LLO Influence on Protein Posttranslational Modifications

Posttranslational modifications allow the rapid modification of the activity of cellular proteins. Sumoylation is an essential posttranslational modification that is impaired by L. monocytogenes through the proteasome-independent degradation of the E2 enzyme Ubc9 following calcium influx mediated by extracellular LLO (184). The downregulation of cellular protein sumoylation, together with the proteasome-dependent degradation of some sumoylated proteins, favors bacterial infection in vitro and in vivo (184). Histone modifications are also associated with the L. monocytogenes infection process (185) (see below).

LLO Influence on DNA Stability

L. monocytogenes modulates general DNA stability in host cells in different manners. L. monocytogenes induces DNA strand breaks and simultaneously blocks the DNA damage response through degradation of the sensor Mre11 in an extracellular LLO-dependent manner (186), promoting a cell cycle delay that favors bacterial intracellular replication (187). Interestingly, it has been also reported that LLO-induced calcium influx leads to the proteasomal degradation of the human telomerase reverse transcriptase, an event that is detrimental to bacterial replication (188).

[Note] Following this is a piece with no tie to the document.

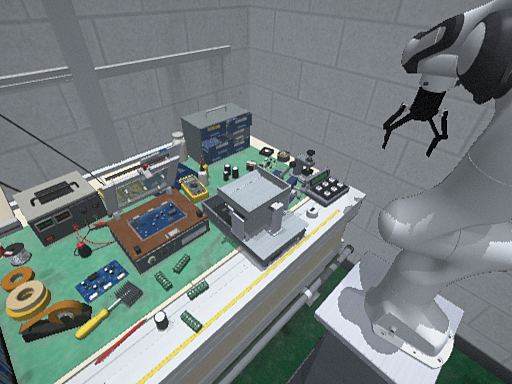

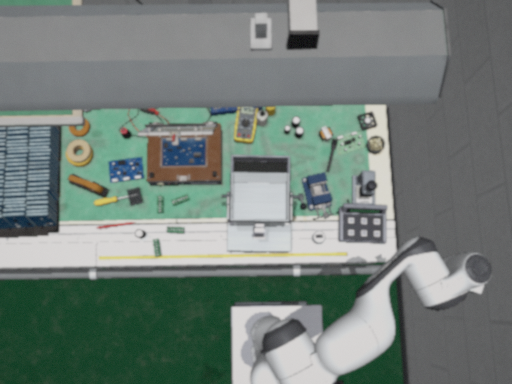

Bacterial Influence on Gene Expression

LntA is the first nucleomodulin discovered in L. monocytogenes (189): it targets the chromatin repressor BAHD1 and fine-tunes transcription of interferon-stimulated genes, which is required for efficient in vivo infection (190, 191). More recently, the nucleomodulin OrfX has been shown to interact and decrease the levels of the regulatory protein RybP, dampening the oxidative response in macrophages probably through modulation of host transcriptional responses (192). The secreted internalin InlC interferes with innate immune responses by targeting the IκB kinase subunit IKKα, inhibiting NF-κB translocation to the nucleus (15). LLO modulates gene transcription with opposite effects for infection: LLO induces a dramatic dephosphorylation of histone H3 and deacetylation of histone H4 that leads to reduced transcriptional activity of key immunity host genes (185); LLO has also been shown to modulate the functionality of the promyelocytic leukemia protein nuclear bodies, activating a signaling response that decreases L. monocytogenes infection (193). Finally, an InlB/PI 3-kinase pathway is required for the SIRT2-dependent deacetylation of histone H3 on lysine 18, which is involved in efficient bacterial infection in vitro and in vivo (194).

CONCLUSIONS

The study of the interactions of L. monocytogenes with eukaryotic host cells during bacterial invasion, intracellular growth, and cell-to-cell spread has proven to be fundamental to better understanding the exquisite adaptation of this bacterial pathogen to mammalian hosts. Indeed, L. monocytogenes is able to hijack multiple cellular functions including receptor signaling, membrane trafficking, cytoskeletal rearrangements, organellar dynamics, DNA stability, and gene transcription. The work reviewed in this article also highlights that L. monocytogenes is an extraordinary tool to manipulate and to unravel host cell signaling cascades, in particular, innate immune responses that allow us to expand our understanding of the control of bacterial intracellular infections.